Clinically and histopathologically, Mucha-Habermann disease is a single distinctive pathologic process. It is not unique in being associated with lesions that may be accelerated to become blisters or decelerated to remain scaly papules. The same is true of lichen planus, which may become vesicular (bullous lichen planus) or be scaly papules, of psoriasis, which may become pustular (pustular psoriasis) or be scaly papules or plaques, and of lupus erythematosus (lupus dermatitis), which may be bullous (bullous lupus erythematosus) or simply scaly papules and plaques.

Papules of pityriasis lichenoides acuta are characterized histopathologically by a wedge-shaped, superficial and deep, perivascular infiltrate of lymphocytes, and by lymphocytes scattered along the dermoepidermal junction in association with vacuolar alteration. Individual necrotic keratocytes are present throughout an epidermis that displays ballooning and spongiosis. Parakeratosis that may house neutrophils is also present. If extravasated erythrocytes are numerous, the lesions will be purpuric. If ballooning and spongiosis eventuate in vesiculation, a papulovesicle is the result. When epidermal necrosis is extensive and ulceration supervenes, an eschar comes into being. If ulceration is deep enough, a scar results.

Pityriasis lichenoides chronica is typified histopathologically by a superficial perivascular infiltrate of lymphocytes, lymphocytes in association with vacuolar alteration along the dermoepidermal junction, only a few necrotic keratinocytes within the epidermis, just a hint, if that, of ballooning and spongiosis, and subtle mounds of parakeratosis. The lesions of this scaly clinical presentation never progress to vesiculation, ulceration, eschars, or scars.

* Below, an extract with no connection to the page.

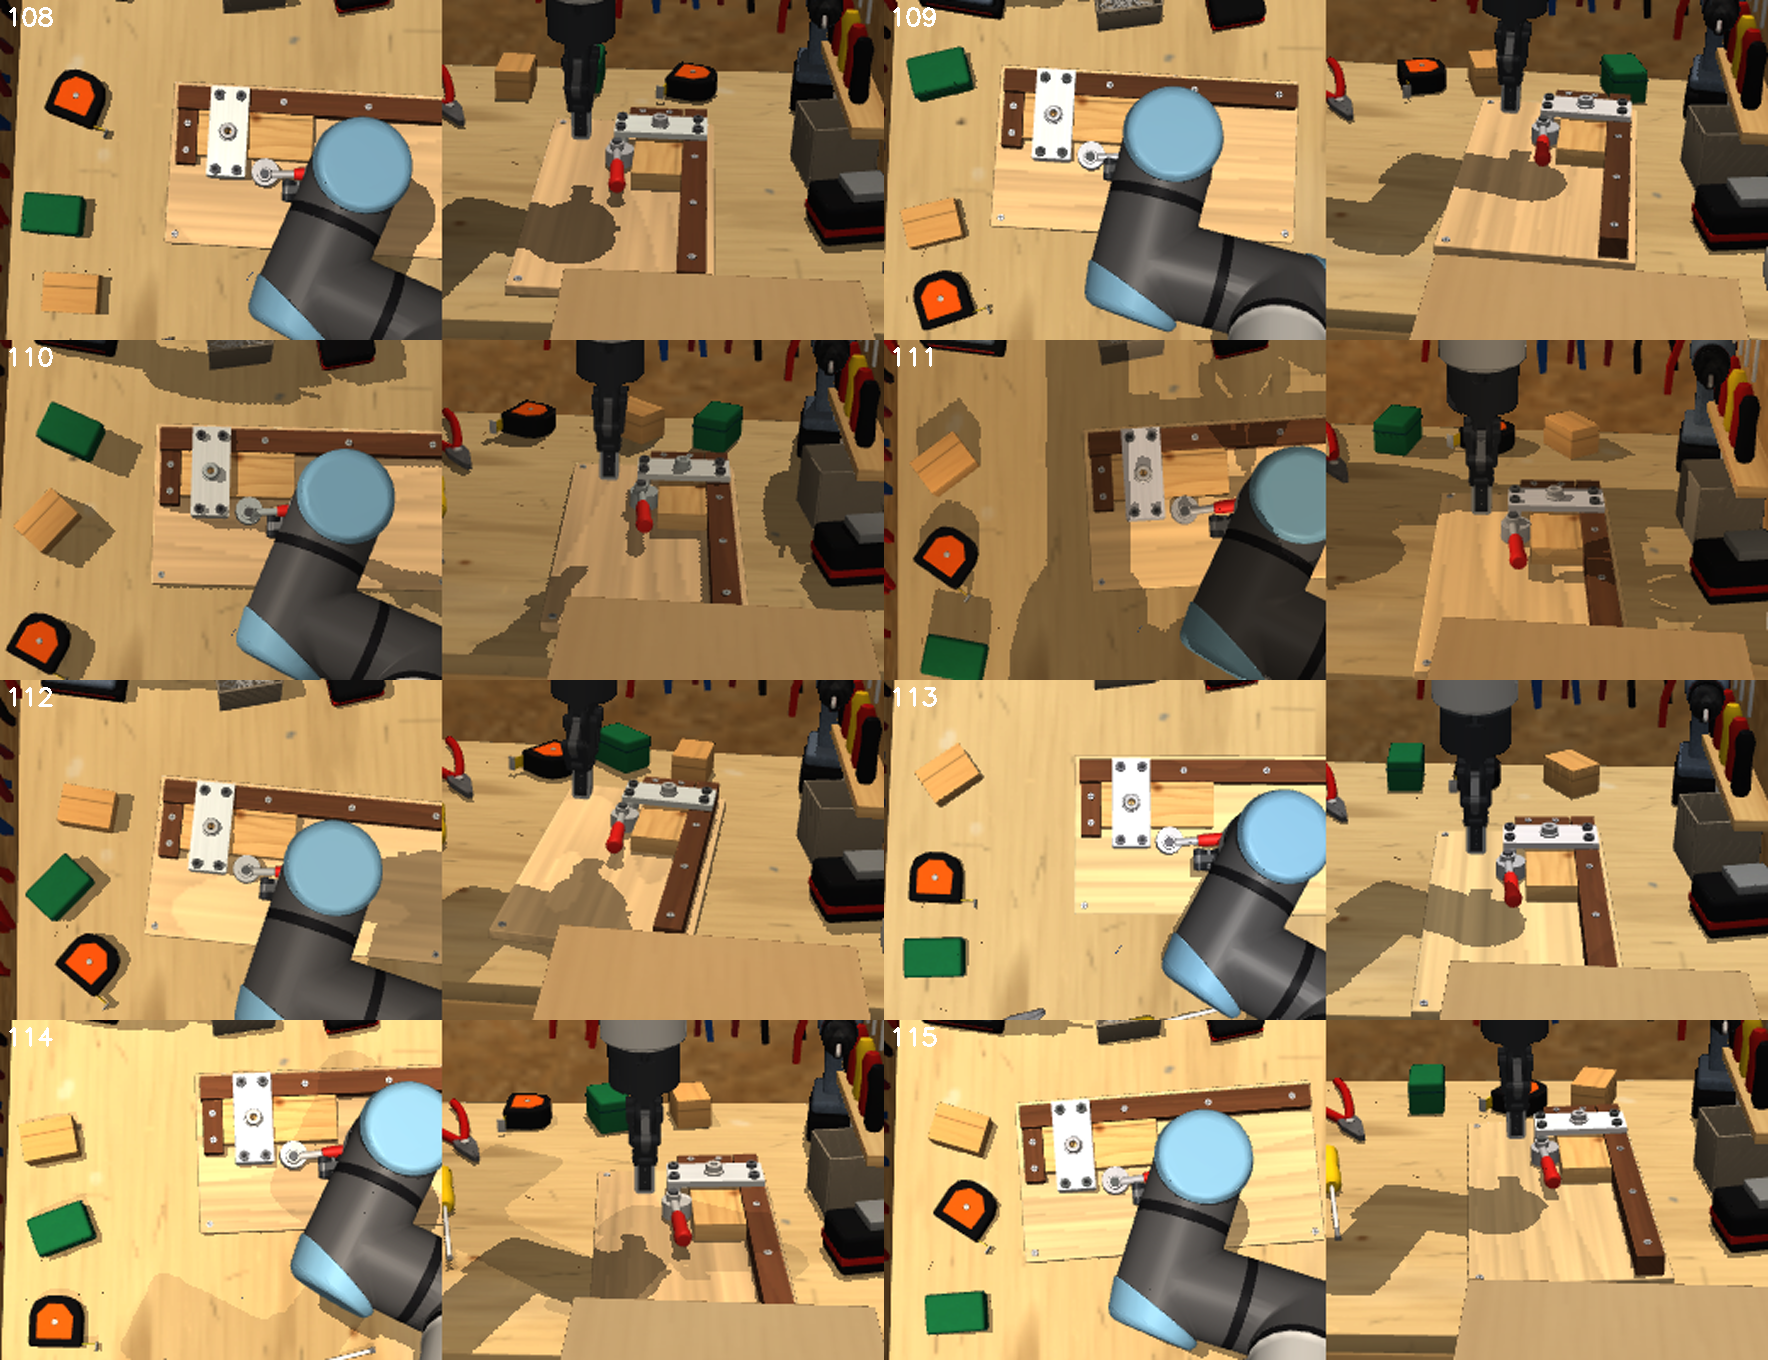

Not surprisingly, some patients with pityriasis lichenoides show acute and chronic lesions concurrently. The fulminant expression of the process is simply a caricature of pityriasis lichenoides acuta.

Despite some similarities in the clinical appearance between Mucha-Habermann disease and lymphomatoid papulosis, the two are unrelated. Mucha-Habermann disease is an inflammatory process, whereas lymphomatoid papulosis is a lymphoma.